Danny Sullivan of the Search Engine Watch journal has a blog post entitled Google Worried About Microsoft's Browser Advantage? What Advantage? where he writes

I am nauseatingly exhausted by idea that Microsoft will conjure up some magical method of yanking people into its MSN Windows Live Whatever You Want To Call It search service via the Windows operating system or the Internet Explorer browser. Microsoft has failed for years to be successful in this, which is why it's amazing anyone would still believe it.

In the longer version of this post for Search Engine Watch members, I revisit the tired facts in more depth:

  • How search has been integrated into Windows and Internet Explorer since 1996 but failed to help Microsoft.
  • How even when MSN Search was made the default choice by 2001, Google still rose in traffic share.
  • How putting the search box into the "chrome" of the browser doesn't necessarily mean Microsoft will have a major win this time.
  • How search via toolbars still remain the minority of the way searches happen.

Meanwhile, skip past the business aspects. What about the consumer issue of choice? The New York Times writes of Google's preferred solution:

The best way to handle the search box, Google asserts, would be to give users a choice when they first start up Internet Explorer 7. It says that could be done by asking the user to either type in the name of their favorite search engine or choose from a handful of the most popular services, using a simple drop-down menu next to the search box. The Firefox and Opera browsers come with Google set as the default, but Ms.
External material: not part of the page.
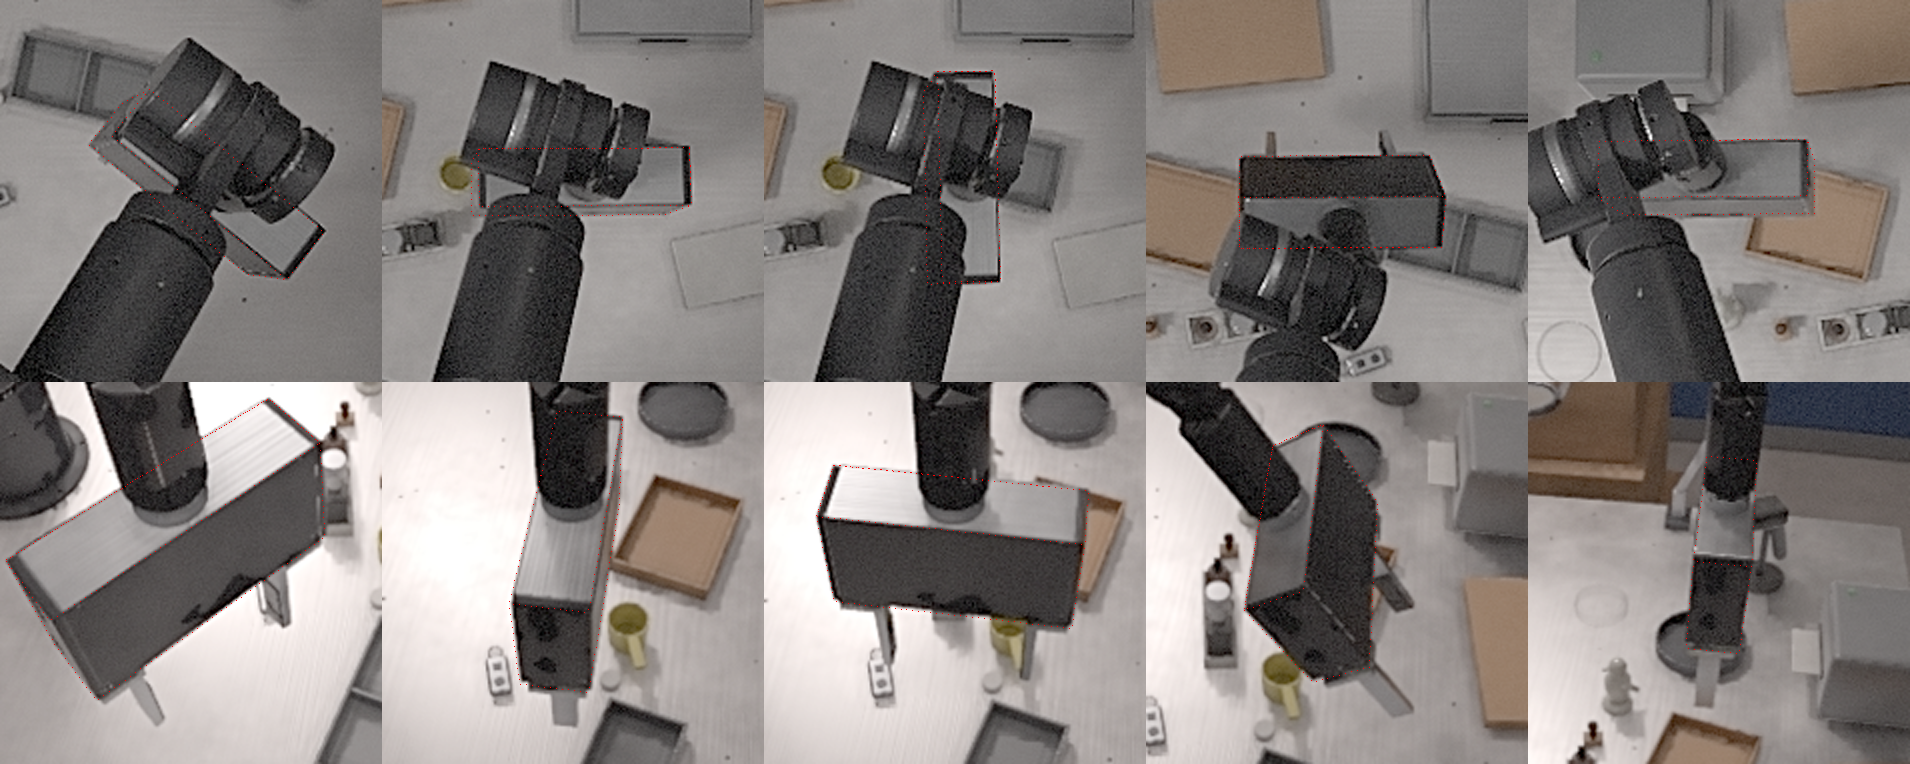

Mayer said Google would support unfettered choice on those as well.

Sure, I can get behind the "give people a choice from the beginning" idea. But if Google wants Microsoft to do that, then Google should make it happen right now in Firefox, which pretty much is Google's surrogate browser. If this is the best way for a browser to behave, then Google should be putting its weight on Firefox to make it happen. And Google should also ensure it does the same with Dell, where it has a partnership that I believe makes it the default search engine on new Dell computers.

There definitely has been a bunch of interesting commentary on this topic. Check it out on tech.memeorandum.

Wednesday, May 3, 2006 5:57:23 PM (GMT Daylight Time, UTC+01:00)
my personal feeling is that it needs to be the set of Live services that drive people to use Live Search. Searching from within WLMail, WLMessenger, Live.com of course, and all others. Since it seems that search is the big money maker, they all need to be services that support the user searching with live search (or search.msn.com).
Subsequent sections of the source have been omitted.